In one, Grand Meadow (Albert Lea, MN) Superintendent, Joe Brown, announces that in his district, beginning this fall, four 7th- and 8th-grade classes (art, vocal music, industrial technology and physical education) will offer gender-segregated instruction. Brown cites Leonard Sax and others in support of this decision to give young men specific attention that may improve their education. Grand Meadow has a disproportionate number of boys with discipline problems, in special education, and underperforming academically. The Austin Daily Herald article reports that "Brown and his wife, Minnesota Rep. Robin Brown (DFL-Moscow Township), and possibly other staff are attending a National Association for Single Sex Public Education conference in Atlanta in October. Robin Brown, an art teacher in Albert Lea, sits on the Higher Education committee at the capitol and is also a proponent of the gender education." Brown was not specific as to the specific teaching approaches or learning experiences that might improve these students' outcomes.

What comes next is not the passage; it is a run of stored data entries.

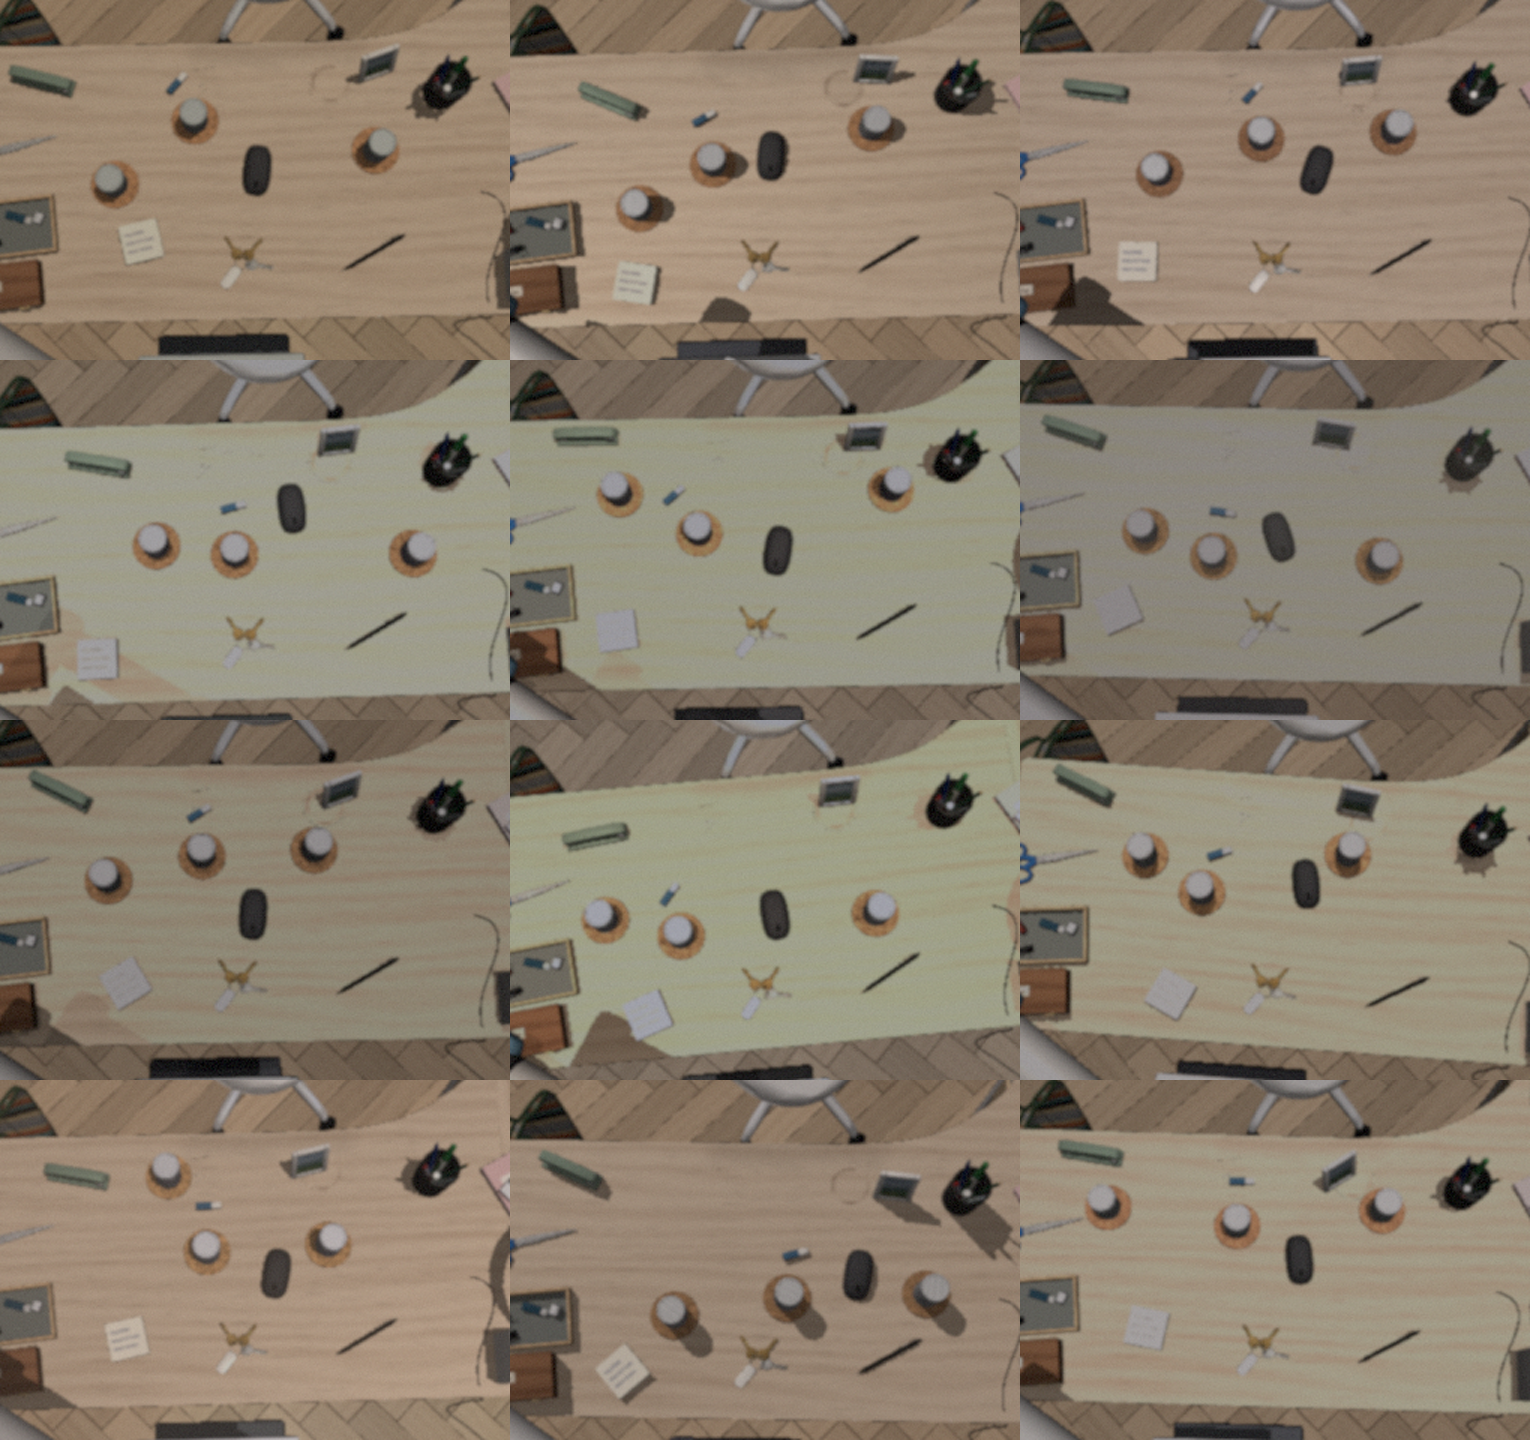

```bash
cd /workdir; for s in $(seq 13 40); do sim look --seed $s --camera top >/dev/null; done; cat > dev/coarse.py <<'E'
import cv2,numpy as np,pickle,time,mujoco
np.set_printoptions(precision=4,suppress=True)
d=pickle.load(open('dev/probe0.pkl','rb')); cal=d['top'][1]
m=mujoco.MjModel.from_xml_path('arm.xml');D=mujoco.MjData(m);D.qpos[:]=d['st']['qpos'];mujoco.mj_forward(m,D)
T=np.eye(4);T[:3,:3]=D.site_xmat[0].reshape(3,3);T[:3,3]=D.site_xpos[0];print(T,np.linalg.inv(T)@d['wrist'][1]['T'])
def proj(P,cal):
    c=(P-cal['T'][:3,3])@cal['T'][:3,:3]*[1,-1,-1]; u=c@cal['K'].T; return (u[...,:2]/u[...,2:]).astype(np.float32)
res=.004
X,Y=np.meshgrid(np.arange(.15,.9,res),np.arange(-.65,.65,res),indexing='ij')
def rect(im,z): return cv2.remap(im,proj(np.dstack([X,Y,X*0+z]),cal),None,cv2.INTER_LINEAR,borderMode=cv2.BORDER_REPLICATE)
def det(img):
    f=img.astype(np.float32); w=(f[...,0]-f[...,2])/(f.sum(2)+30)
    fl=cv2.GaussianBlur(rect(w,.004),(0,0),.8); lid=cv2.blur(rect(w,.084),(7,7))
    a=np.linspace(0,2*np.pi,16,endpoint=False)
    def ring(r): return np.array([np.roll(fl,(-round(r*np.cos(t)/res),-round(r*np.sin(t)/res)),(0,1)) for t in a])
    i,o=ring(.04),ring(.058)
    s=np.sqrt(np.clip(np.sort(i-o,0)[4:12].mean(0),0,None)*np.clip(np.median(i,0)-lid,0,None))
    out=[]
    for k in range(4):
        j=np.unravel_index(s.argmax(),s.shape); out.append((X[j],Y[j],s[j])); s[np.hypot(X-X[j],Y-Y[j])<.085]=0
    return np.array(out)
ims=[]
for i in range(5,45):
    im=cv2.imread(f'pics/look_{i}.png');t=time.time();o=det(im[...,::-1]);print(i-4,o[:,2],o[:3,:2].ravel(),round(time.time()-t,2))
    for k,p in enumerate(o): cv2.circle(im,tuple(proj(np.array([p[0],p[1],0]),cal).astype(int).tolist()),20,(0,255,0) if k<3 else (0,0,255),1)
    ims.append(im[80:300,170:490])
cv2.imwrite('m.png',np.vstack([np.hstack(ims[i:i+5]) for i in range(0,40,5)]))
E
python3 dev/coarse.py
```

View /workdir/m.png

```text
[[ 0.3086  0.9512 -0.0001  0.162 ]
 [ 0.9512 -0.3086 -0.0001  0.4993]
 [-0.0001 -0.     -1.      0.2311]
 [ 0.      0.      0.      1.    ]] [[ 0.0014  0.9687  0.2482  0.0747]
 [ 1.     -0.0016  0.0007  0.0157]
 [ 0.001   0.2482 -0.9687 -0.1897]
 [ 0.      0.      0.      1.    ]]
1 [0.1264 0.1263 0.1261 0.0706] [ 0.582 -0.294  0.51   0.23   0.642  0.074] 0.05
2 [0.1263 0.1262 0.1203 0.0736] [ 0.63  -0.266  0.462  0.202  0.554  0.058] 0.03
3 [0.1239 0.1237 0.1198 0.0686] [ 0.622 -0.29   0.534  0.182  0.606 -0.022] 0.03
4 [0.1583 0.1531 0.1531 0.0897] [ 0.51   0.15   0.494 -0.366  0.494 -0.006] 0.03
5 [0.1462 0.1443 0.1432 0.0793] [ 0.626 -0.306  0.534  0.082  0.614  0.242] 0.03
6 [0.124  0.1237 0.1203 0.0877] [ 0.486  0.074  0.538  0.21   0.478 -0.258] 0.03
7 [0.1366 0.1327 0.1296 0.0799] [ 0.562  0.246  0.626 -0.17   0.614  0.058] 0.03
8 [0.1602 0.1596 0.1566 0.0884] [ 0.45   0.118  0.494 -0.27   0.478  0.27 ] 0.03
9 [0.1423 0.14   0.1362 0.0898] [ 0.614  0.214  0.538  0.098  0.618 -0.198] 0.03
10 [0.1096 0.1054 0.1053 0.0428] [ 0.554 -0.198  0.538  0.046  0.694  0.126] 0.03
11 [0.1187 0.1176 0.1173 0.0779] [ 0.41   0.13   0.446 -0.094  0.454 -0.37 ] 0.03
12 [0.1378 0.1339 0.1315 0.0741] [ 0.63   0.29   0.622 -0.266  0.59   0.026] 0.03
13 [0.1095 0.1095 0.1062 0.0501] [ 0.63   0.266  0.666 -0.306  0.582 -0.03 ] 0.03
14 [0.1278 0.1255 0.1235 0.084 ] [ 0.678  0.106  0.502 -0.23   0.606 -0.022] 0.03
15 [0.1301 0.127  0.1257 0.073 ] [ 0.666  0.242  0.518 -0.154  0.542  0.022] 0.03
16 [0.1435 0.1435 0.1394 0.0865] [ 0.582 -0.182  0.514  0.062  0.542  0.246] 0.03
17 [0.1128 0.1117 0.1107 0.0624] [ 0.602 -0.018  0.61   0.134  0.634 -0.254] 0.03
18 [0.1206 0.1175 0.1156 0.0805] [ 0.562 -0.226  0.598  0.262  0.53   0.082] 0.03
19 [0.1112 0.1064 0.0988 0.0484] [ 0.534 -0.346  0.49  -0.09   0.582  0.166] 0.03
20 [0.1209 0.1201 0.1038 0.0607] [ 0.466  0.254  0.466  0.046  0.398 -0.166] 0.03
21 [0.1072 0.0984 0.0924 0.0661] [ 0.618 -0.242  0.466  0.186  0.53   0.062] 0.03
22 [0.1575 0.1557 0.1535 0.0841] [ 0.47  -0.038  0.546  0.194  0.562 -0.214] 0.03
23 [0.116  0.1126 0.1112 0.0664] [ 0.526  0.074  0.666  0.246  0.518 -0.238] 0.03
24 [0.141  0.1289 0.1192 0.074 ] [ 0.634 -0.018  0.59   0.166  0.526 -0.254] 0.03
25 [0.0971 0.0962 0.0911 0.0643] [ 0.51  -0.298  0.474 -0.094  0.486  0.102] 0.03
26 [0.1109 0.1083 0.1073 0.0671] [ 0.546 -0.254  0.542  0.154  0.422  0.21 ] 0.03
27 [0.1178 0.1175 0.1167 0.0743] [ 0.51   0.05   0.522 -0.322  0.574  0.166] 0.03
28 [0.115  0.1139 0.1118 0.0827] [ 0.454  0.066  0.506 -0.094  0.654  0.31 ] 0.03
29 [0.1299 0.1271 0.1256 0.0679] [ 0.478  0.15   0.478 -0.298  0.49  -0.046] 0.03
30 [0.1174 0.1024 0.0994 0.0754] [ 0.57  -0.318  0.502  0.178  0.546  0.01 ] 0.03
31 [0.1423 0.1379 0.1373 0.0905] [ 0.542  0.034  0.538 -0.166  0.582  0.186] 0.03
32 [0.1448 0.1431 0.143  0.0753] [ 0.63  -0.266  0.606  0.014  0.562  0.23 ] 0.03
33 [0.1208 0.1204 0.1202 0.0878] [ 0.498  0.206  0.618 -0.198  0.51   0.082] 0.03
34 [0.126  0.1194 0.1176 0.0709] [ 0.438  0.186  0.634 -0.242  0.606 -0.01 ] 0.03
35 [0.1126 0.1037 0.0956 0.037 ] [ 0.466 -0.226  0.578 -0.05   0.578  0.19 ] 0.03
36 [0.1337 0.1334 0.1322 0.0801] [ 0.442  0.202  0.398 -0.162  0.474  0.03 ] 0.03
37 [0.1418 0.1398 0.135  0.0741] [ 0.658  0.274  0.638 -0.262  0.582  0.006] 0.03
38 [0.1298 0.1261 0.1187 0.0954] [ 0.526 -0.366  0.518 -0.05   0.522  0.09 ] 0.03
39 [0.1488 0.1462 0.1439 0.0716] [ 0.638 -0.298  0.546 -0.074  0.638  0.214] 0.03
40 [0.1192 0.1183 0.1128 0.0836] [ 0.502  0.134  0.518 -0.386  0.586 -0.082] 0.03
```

In the other, the San Francisco Bay View publishes an article on the University of Pennsylvania's Grad Prep Academy, seeking 10 young Black males who will enroll as juniors in fall, 2009, as potential Ph.D. scholars. The 10 men selected will receive mentoring and specific preparation to prepare them to apply for graduate school. They will also be eligible for a full scholarship in the university's Graduate School of Education. The program is intended to address the disparity in doctoral awards by gender and race: only 2.1 percent of all Ph.D.s degrees awarded at American universities in 2008.

Both are interesting responses to particular gaps in K-12 and higher education outcomes.

Tuesday, April 28, 2009

Change: Now's our chance?

In a time such as this, when it's truly clear for once that things must change, you can't turn around without hearing loud calls for change and loud change-rakers.

Here are a couple thought-provoking "change we must" pieces from the week's higher ed news.

End the University as We Know It
Mark C. Taylor, chair of the department of religion at Columbia
April 27 New York Times

(and a reasonable response from Dean Dad at Inside Higher Ed)

In a Time of Crisis, Colleges Ought to Be Making History
Goldie Blumenstyk
May 1 Chronicle of Higher Education

Tuesday, February 3, 2009

New Book on Student Plagiarism: Blum


Inside Higher Ed today posted an article, "It's Culture, Not Morality," about Susan D. Blum's new book on student plagiarism (My Word! Plagiarism and College Culture)"The book, about to appear from Cornell University Press, is sure to be controversial because it challenges the strategies used by colleges and professors nationwide. In many ways, Blum is arguing that the current approach of higher education to plagiarism is a shock and awe strategy — dazzle students with technology and make them afraid, very afraid, of what could happen to them."

As usual with Inside Higher Ed articles, the comments are as good as the piece itself. I side with those who say no matter what theoretical frame you bring to it, practically speaking, the only way around plagiarism is to create assignments that make it very, very difficult.